Капитан отпустил кнопку. Он как-то на глазах постарел. Первый контакт человечества с чужим родом предусматривался в самых разных вариантах, но никому в голову не приходило такое безнадежное положение, как это. Одинокий земной корабль и одинокий чужой; встреча в туманности, которая, наверное, находится далеко от родной планеты каждой стороны. Они и рады бы мирному исходу, но для того, чтобы подготовиться к предательскому нападению, нет лучшей линии поведения, чем видимость дружелюбия. Недостаток бдительности может обречь на гибель человечество… С другой стороны, мирный обмен достижениями цивилизации привел бы к величайшей взаимной выгоде, какую только можно себе представить. Любая ошибка была бы непоправимой, но отсутствие осторожности чревато смертельной опасностью.

В капитанской рубке было тихо, очень тихо. На переднем экране — изображение весьма небольшой части туманности. Весьма небольшой. Только туман — бесформенный, разреженный, светящийся. Вдруг Томми Дорт показал на что-то пальцем.

— Смотрите, сэр!

В дымке появились очертания небольшого предмета. Он был очень далеко. Он имел черную поверхность, а не отполированную до зеркального блеска, как корпус «Лланвабона». Он был круглый?… нет, скорее грушевидный. Светящаяся дымка мешала различить детали, но было очевидно, что это не творение природы. Потом Томми взглянул на индикатор расстояния и тихо сказал:

— Эта штука движется в нашем направлении на очень большой скорости, сэр. Вероятнее всего, что им пришла в голову та же мысль, сэр. Никто из нас не осмелится дать другому возможность уйти на родину. Как вы думаете, попытаются они войти с нами в контакт или применят оружие, как только мы окажемся в пределах его дальнобойности?

«Лланвабон» был уже не в пустой извилине, пронизывающей разреженное вещество туманности. Он плыл в светящемся газе. Не было видно ни одной звезды, кроме тех двух, что сверкали в сердце туманности. Все окутывал свет, странным образом напоминавший подводное царство в тропиках Земли.

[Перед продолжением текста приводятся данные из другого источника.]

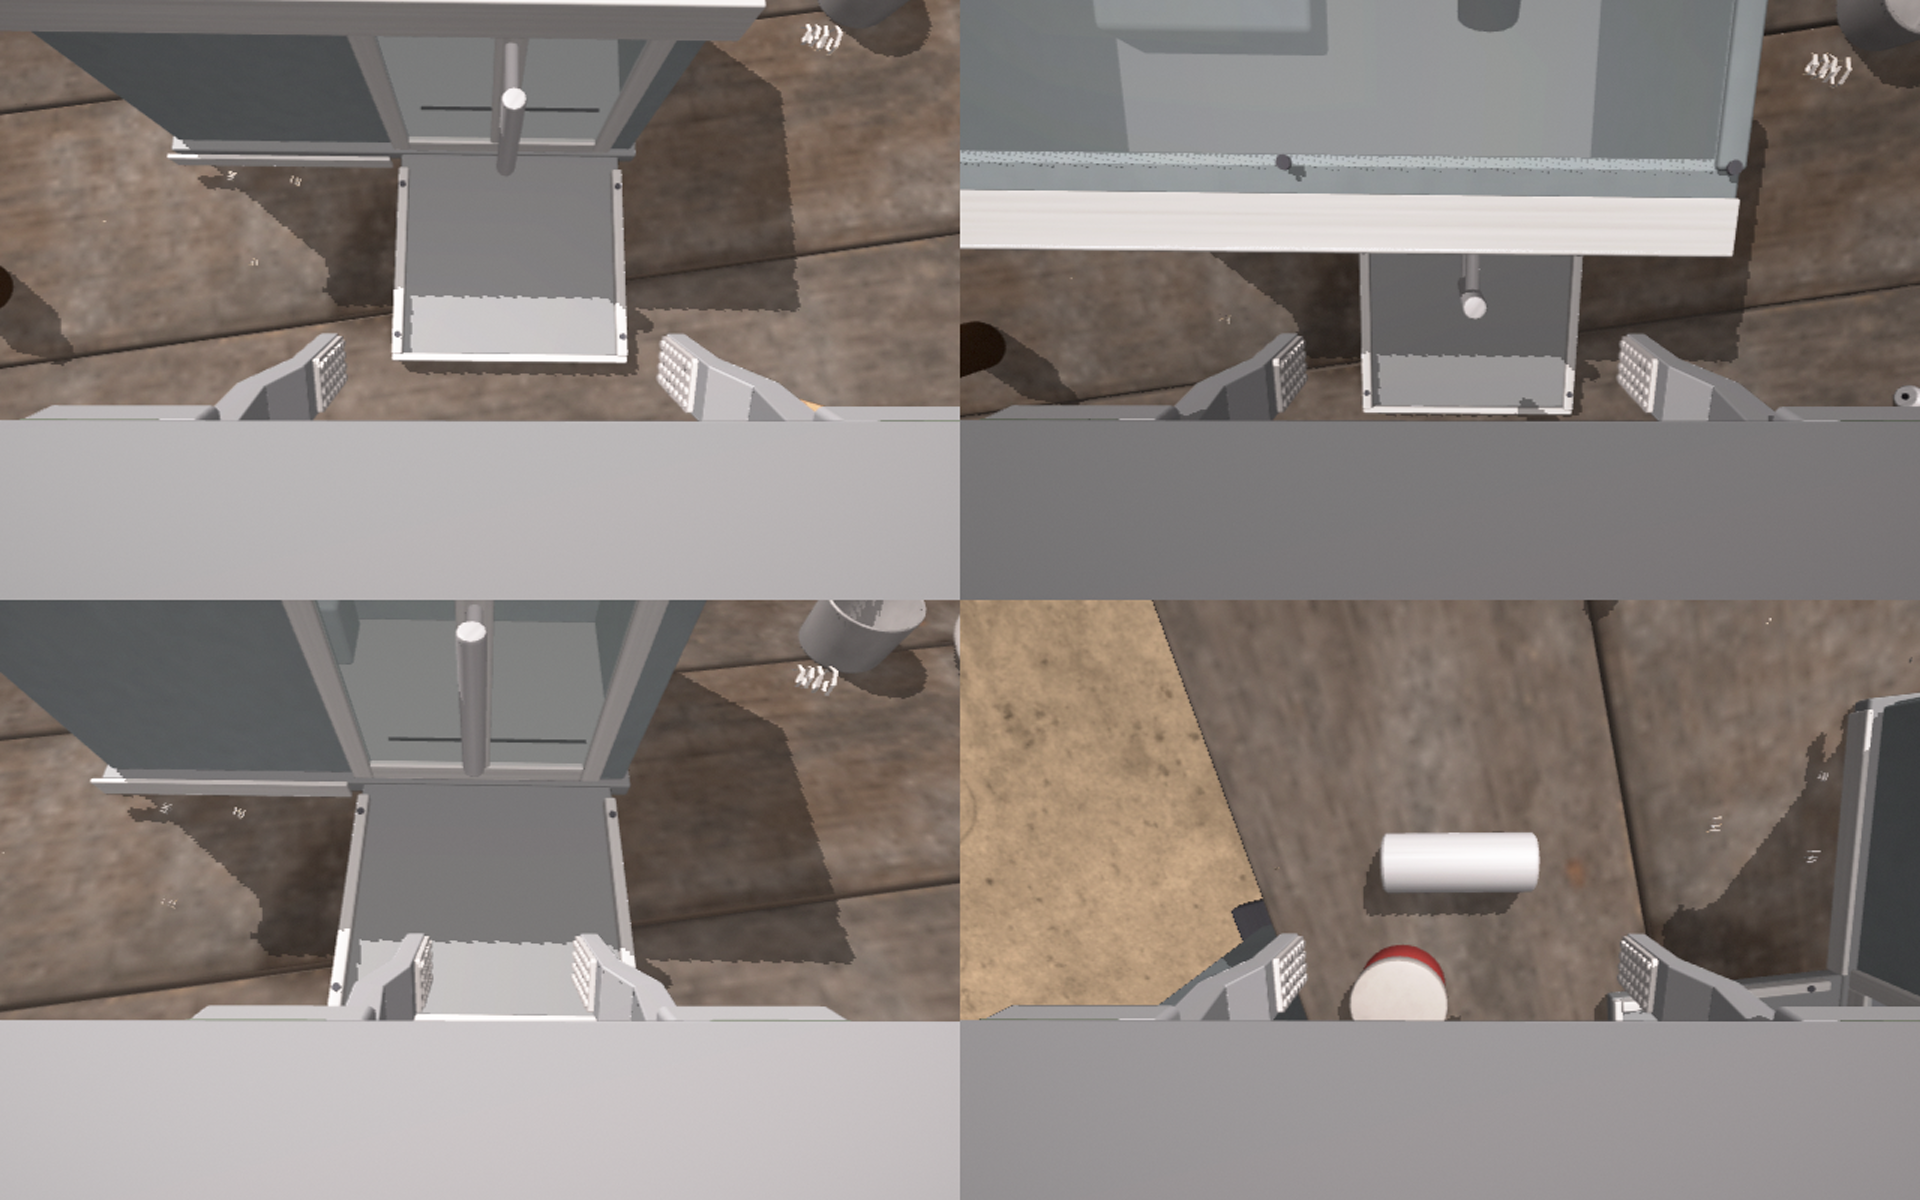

Чужой корабль совершил маневр, менее всего свидетельствовавший о враждебных намерениях. Подплыв поближе к «Лланвабону», он сбросил скорость. «Лланвабон» тоже, продвинувшись немного вперед, остановился. Этот маневр был знаком, что близость чужого корабля замечена. Остановка означала и дружественные намерения, и предупреждение против нападения. Находясь в относительном покое, «Лланвабон» мог вращаться вокруг собственной оси и занять такое положение, которое бы уменьшало уязвимую поверхность в случае внезапной атаки. Кроме того, с места попасть в чужой корабль было больше шансов, чем в том случае, если бы они пронеслись мимо друг друга на большой скорости.

Однако начавшееся потом сближение проходило очень напряженно. Тонкий, как игла, нос «Лланвабона» был неизменно нацелен на массивный чужой корабль. Рука капитана лежала на кнопке, нажатие которой вызвало бы самый мощный залп из всех бластеров. Томми Дорт, морща лоб, наблюдал за тем, что происходило. Чужаки, верно, находятся на очень высокой ступени развития, раз у них есть космические корабли, а цивилизация не может развиваться без способности предвидеть будущее. Эти чужаки должны представлять себе все значение первого контакта между двумя цивилизованными расами так же полно, как представляют его себе люди на «Лланвабоне».

Возможность мощнейшего рывка в развитии обеих сторон в результате мирного общения и обмена техническими знаниями, наверно, привлекала их так же, как и людей. Но когда непохожие человеческие культуры входят в соприкосновение, одна обычно занимает подчиненное положение, в противном случае возникает война. Но один род другому мирным путем не подчинишь, тем более что живут они на разных планетах. Люди, по крайней мере, никогда не согласятся на подчиненное положение, да и вряд ли согласится какой-либо другой высокоразвитый род. Выгоды от торговли никогда не смогут возместить морального ущерба, нанесенного чувством неполноценности. Некоторые люди, возможно, предпочли бы торговлю завоеванию. Возможно… возможно!.. эти чужаки предпочли бы то же самое. Но даже среди людей есть жаждущие кровавой бойни. Если чужой корабль, приближающийся сейчас к «Лланвабону», вернется на родину с известием о том, что существует человечество и корабли, подобные «Лланвабону», то это поставит чужаков перед выбором: торговля или война. Возможно, они захотят торговать. Или захотят воевать. Скорее всего они предпочтут войну торговле. Они не могут быть уверены в миролюбии людей, а люди не уверены в их миролюбии. Единственной гарантией безопасности для обеих цивилизаций было бы уничтожение одного, а то и обоих кораблей тут же, на месте.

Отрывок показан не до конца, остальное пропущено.